URL spoofing (to German as: faking an URL ) is the World Wide Web applied ( spoofing -) method to the visitor to a site fraudulently pretend a false identity or to disguise the actual address of the page.
At least the following variants are distinguished in URL spoofing:
- Link spoofing
- Frame spoofing
Sometimes website spoofing is spoken of in a more general way, where you can no longer tell from which website the content is coming from, even in the URL (of the browser).
All variants are content spoofing.
A distinction must be made between attacks on the user (browser) and attacks on the server (web application) in terms of functionality.

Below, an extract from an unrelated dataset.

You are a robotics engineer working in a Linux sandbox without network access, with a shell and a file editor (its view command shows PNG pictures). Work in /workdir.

With phishing , for example, a user can be fooled into thinking he is on the page http://register.example.com - in truth, the address http: //firstname.lastname@example.org is called instead , which one Authentication of the user “register.example.com” at the host 192.168.1.1 corresponds to.
URL spoofing is made possible by security holes in web browsers . In December 2003, for example, the spoofing of such a URL in Internet Explorer and published patches worked. But Mozilla also had the same problem at the end of 2003, which was only fixed with version 1.6. After the problem initially appeared to have been resolved in early 2004, exploits reappeared in April 2004 that worked in Internet Explorer , Opera 7.2, KDE's Konqueror 3.1.3 and Apple's Safari . Only Mozilla's browser was not affected this time.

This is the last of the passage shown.